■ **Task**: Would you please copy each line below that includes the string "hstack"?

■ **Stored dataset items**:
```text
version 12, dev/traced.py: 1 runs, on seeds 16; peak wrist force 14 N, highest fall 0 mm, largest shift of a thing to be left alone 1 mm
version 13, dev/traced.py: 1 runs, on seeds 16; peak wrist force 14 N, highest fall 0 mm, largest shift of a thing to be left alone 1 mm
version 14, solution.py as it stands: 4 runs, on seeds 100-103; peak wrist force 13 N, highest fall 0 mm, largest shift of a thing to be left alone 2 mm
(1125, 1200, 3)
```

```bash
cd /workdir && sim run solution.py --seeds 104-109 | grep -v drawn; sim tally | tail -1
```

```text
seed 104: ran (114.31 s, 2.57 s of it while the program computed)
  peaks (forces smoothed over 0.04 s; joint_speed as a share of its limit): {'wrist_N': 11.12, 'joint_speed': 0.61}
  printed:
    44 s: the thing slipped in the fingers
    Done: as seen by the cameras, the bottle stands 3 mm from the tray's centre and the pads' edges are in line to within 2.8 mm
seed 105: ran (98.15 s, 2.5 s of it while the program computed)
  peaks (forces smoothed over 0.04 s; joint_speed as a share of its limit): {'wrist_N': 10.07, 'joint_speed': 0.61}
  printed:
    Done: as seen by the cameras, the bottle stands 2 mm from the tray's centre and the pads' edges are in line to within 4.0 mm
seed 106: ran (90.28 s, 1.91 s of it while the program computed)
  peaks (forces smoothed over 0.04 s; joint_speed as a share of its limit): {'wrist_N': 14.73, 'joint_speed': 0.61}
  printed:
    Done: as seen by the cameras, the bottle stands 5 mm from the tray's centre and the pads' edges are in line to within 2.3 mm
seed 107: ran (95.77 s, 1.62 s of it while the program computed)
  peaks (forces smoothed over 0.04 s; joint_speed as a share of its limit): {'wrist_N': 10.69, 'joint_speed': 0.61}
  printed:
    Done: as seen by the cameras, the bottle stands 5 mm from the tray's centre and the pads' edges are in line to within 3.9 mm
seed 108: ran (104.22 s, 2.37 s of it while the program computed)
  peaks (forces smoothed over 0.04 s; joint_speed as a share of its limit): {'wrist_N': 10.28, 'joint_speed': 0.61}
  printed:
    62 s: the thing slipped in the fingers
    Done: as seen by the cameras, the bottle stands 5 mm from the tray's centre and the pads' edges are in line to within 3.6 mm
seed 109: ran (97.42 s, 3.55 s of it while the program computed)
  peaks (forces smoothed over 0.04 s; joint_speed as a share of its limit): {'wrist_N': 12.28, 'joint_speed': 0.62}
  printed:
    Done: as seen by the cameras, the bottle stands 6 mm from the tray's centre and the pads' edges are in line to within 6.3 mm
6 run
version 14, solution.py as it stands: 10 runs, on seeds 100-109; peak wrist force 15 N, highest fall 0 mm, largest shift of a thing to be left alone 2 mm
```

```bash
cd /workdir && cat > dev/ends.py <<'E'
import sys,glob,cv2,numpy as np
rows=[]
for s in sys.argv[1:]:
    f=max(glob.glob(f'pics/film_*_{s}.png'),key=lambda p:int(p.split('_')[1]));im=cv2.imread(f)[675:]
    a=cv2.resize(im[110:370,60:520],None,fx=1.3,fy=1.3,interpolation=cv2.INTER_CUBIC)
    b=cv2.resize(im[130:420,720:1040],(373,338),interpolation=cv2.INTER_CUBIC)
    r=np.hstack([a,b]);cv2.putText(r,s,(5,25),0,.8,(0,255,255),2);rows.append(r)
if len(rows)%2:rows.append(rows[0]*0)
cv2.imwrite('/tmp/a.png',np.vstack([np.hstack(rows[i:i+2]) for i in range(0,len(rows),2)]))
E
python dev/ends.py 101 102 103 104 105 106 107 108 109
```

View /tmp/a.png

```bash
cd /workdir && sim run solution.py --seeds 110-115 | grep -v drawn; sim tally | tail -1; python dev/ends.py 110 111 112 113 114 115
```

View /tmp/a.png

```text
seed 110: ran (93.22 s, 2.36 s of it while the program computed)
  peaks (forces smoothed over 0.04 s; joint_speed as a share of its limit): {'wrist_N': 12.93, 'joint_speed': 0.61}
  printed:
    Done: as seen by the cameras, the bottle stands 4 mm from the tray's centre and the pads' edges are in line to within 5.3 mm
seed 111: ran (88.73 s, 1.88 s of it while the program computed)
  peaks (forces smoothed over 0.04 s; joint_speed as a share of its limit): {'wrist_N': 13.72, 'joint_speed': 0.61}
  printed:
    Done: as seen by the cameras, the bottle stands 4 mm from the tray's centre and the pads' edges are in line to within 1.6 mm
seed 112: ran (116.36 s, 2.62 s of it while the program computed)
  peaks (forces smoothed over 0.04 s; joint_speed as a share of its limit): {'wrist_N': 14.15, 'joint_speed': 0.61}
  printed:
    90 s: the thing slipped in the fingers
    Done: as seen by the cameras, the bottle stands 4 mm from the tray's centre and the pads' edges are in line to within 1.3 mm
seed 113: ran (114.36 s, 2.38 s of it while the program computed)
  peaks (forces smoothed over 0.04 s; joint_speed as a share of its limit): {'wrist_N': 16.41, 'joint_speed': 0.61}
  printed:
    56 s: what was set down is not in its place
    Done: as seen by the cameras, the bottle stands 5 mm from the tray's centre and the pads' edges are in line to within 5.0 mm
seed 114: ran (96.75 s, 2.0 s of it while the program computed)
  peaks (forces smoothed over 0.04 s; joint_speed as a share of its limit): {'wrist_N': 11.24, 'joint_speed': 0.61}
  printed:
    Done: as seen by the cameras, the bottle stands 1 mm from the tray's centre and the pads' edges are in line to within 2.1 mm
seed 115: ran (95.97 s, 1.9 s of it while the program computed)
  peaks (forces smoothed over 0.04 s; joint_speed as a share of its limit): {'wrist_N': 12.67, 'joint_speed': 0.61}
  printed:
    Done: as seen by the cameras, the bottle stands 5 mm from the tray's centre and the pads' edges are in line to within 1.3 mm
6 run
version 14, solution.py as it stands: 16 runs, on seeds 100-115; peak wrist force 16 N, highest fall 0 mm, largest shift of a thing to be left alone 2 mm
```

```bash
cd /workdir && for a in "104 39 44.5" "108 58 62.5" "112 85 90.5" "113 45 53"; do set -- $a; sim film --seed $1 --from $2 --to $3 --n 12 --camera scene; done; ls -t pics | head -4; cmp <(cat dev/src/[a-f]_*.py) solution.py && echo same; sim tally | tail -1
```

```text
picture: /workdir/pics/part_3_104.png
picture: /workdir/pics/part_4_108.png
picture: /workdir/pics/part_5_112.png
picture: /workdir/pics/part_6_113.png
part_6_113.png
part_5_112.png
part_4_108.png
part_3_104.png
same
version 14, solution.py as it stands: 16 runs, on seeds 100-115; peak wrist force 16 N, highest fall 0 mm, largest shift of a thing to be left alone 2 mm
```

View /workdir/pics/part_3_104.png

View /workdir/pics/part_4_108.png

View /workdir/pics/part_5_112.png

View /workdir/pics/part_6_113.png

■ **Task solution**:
    r=np.hstack([a,b]);cv2.putText(r,s,(5,25),0,.8,(0,255,255),2);rows.append(r)
cv2.imwrite('/tmp/a.png',np.vstack([np.hstack(rows[i:i+2]) for i in range(0,len(rows),2)]))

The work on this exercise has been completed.